On another day, bundled up in their furs, they visited the Tower of London with its colorful Beefeater Guards in their red, black, and gold uniforms. The royal menagerie was located here, but it was not particularly impressive right now, consisting only of a moth-eaten ancient tiger, a toothless grizzly bear, an Indian elephant, and several peacocks. Allegra was more interested in the Tower Green where two of Henry VIII's wives had been beheaded.

"What a horrid fate!" Caroline said.

"I heard they betrayed the king," Eunice replied. "They deserved it if that was the case."

"In Anne Boleyn's case the charges were probably trumped up as the king had an eye out for his next wife, Queen Jane, who mothered his son. Poor Anne miscarried two sons and only produced her daughter, Elizabeth, who, of course, went on to become England's greatest queen."

"What about the other wife?" Eunice asked.

"Catherine Howard was Anne Boleyn's cousin. She wasn't very smart, and was, so I have read, a trollop who was no better than she ought to be. The king adored her, which made her betrayal of him with a lover all the worse to stomach. In fact, he didn't."

"You are quite learned," Caroline said. "How is it you are so well educated when most of us are not?"

"I studied with my brother and his tutor," Allegra explained. "Then when James Lucian went off to school, Papa allowed the tutor to remain to teach me even more."

"Wasn't it rather dull?" Eunice inquired.
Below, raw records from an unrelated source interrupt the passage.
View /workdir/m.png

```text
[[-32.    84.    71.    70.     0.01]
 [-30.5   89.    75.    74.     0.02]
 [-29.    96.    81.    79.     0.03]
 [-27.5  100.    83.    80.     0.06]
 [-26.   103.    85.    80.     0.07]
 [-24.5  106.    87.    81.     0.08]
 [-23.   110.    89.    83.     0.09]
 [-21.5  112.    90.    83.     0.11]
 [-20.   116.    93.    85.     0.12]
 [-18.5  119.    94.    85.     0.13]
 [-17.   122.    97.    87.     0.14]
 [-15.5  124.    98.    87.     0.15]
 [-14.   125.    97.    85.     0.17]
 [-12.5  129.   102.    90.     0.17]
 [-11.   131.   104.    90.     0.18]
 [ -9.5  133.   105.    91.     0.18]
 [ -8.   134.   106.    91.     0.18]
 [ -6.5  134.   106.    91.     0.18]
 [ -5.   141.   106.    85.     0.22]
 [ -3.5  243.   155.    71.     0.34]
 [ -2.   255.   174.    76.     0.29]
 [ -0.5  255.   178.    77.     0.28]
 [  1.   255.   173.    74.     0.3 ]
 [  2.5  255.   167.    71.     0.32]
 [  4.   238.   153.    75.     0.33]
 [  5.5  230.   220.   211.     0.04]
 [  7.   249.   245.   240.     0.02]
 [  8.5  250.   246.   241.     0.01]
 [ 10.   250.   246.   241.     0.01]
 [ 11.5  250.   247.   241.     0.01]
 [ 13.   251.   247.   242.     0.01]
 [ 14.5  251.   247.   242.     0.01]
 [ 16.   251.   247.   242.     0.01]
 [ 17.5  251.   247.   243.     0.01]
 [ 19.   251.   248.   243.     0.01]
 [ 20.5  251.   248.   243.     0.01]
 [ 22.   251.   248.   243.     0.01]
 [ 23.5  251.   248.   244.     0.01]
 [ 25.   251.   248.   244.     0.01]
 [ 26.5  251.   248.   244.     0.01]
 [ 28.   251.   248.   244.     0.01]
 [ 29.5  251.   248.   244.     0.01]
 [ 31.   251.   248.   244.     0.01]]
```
"Not at all," Allegra assured her. "I liked it. A woman should really know more than how to paint pretty watercolors and play the piano while she sings. If I had not married Quinton I should have been quite capable of carrying on my own life without a husband."

"You are very brave," Caroline said. "Far braver than I am, I will admit it honestly. I am so glad that Dree and I suit. I should not like to be without a husband."
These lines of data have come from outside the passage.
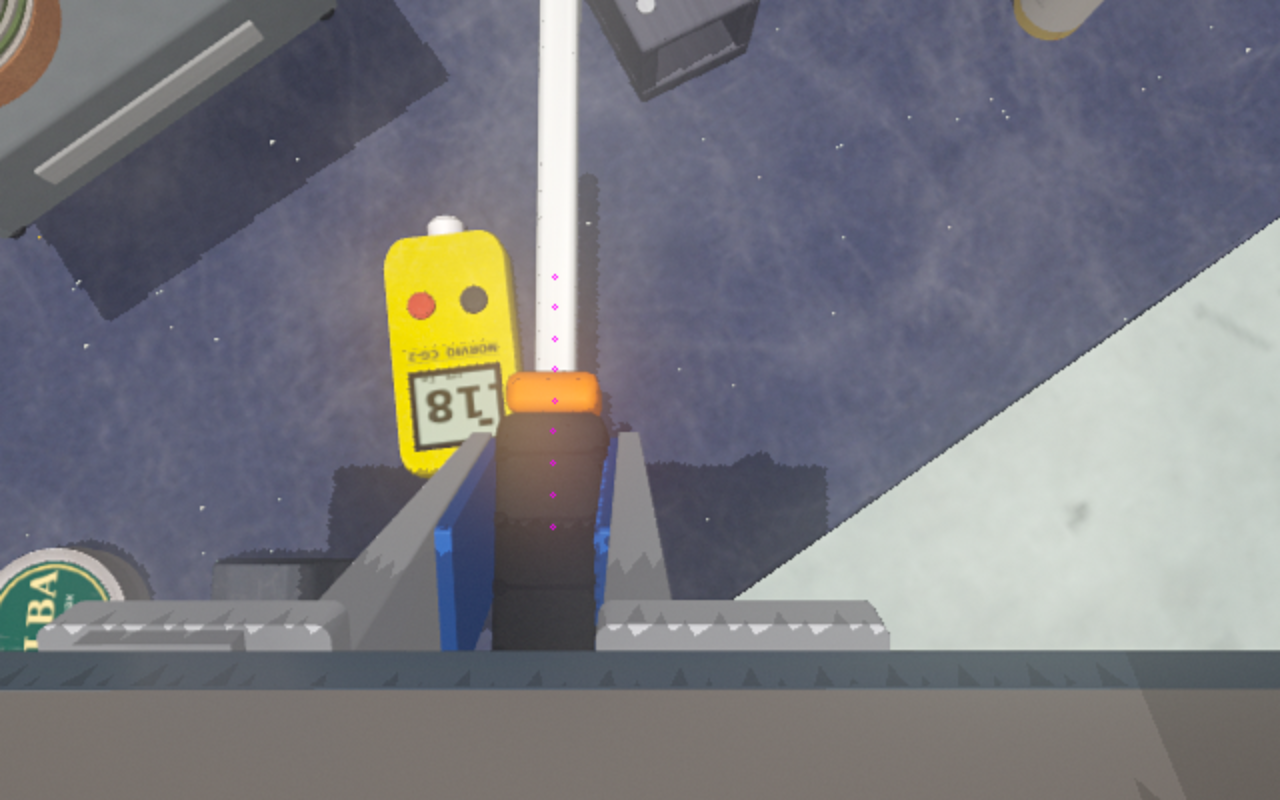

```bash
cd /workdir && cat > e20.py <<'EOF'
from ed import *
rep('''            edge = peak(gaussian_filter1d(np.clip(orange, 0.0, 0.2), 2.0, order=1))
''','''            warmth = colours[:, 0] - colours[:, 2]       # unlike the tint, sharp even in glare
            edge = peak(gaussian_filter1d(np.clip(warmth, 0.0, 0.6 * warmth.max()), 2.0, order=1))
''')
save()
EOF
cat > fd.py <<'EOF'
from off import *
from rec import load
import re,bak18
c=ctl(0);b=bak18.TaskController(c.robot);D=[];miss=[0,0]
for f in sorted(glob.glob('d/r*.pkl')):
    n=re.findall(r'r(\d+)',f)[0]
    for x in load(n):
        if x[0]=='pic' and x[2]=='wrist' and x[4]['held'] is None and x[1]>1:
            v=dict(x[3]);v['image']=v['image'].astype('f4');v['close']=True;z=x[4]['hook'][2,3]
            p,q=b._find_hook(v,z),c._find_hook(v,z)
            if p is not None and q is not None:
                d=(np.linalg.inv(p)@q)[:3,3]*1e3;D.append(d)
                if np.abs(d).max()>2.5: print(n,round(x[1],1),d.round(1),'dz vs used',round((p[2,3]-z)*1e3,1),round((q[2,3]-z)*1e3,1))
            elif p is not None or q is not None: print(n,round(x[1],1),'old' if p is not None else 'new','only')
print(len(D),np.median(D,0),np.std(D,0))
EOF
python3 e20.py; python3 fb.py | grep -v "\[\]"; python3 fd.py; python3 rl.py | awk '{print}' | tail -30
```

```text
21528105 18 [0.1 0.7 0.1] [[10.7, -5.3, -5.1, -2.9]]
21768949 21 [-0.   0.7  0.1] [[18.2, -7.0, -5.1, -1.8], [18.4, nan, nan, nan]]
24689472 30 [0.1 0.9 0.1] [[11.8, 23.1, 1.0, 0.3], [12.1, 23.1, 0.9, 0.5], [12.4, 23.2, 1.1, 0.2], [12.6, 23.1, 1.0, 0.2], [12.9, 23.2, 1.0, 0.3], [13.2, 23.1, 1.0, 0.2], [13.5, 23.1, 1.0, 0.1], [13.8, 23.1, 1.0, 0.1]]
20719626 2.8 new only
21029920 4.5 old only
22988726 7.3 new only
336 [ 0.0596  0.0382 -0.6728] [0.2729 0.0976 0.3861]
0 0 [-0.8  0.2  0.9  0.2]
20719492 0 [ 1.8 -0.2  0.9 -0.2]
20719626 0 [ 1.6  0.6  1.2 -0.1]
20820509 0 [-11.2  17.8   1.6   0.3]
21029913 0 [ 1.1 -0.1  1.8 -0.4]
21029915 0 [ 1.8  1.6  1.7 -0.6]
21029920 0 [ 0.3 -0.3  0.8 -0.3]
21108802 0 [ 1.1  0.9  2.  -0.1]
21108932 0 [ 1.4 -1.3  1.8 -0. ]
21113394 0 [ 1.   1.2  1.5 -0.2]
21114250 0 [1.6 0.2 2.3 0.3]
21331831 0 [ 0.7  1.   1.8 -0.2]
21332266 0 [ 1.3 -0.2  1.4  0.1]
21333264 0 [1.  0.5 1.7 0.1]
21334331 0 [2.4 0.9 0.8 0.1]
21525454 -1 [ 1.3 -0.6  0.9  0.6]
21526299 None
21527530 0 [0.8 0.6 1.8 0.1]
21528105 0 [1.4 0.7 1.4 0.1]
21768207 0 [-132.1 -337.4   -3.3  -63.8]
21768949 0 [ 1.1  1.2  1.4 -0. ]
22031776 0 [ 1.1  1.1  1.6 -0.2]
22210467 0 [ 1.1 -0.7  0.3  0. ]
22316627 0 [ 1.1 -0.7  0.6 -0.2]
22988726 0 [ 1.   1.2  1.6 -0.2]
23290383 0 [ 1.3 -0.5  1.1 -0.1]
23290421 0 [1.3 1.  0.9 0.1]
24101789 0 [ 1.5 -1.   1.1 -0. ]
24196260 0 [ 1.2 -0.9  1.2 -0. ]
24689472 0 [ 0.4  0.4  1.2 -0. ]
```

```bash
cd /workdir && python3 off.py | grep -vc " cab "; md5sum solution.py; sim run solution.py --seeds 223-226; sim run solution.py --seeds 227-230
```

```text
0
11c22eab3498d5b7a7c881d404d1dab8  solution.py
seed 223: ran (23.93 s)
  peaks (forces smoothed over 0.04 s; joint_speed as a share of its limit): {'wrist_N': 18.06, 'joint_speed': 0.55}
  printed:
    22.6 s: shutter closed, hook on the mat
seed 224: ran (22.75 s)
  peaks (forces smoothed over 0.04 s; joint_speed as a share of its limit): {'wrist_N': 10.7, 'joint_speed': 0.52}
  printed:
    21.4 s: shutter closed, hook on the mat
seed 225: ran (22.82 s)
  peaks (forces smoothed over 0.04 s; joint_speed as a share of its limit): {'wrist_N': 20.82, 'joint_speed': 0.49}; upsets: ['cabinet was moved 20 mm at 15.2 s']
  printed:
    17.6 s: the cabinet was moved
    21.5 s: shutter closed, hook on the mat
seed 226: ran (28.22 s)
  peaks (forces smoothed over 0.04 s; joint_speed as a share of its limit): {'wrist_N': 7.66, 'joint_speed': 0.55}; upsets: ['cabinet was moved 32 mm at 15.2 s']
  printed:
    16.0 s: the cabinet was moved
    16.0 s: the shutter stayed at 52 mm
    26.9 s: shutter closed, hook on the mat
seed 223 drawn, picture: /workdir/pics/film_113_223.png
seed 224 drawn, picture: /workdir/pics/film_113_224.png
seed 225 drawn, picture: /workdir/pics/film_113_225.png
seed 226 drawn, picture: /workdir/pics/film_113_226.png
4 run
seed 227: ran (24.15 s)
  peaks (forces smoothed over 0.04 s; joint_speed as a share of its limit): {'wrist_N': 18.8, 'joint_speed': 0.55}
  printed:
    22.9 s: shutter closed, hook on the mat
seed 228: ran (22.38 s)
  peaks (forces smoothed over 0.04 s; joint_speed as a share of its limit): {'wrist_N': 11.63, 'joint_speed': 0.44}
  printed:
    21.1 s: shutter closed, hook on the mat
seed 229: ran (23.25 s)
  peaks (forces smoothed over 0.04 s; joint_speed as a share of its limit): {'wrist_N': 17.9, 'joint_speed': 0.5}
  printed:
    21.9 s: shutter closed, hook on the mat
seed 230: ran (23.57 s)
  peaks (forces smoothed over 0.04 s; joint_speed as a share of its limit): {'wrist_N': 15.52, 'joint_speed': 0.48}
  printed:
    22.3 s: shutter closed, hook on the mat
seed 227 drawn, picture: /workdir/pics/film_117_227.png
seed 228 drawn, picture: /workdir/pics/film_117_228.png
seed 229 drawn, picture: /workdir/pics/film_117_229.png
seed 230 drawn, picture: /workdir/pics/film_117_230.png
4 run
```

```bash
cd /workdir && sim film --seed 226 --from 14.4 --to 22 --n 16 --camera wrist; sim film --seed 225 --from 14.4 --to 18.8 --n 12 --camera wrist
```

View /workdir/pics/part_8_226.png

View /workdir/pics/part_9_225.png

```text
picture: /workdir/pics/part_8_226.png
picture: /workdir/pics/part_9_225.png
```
"Nor I," Eunice noted. "I adore my Marcus, and it is quite a great deal of fun to be the Countess of Aston. Don't you like being the Duchess of Sedgwick, Allegra?"

"I like it quite well," Allegra said, "but if Quinton and I had not made a match of it, I should not weep and wail." A gust of icy wind off the river blew her fur-trimmed hood back, and Allegra shivered. "Let us go home, and have tea," she suggested. "We are going to the theatre tonight."

"I wish it were warm enough to visit Vauxhall," Caroline said as they hurried from the Tower of London to their waiting coach.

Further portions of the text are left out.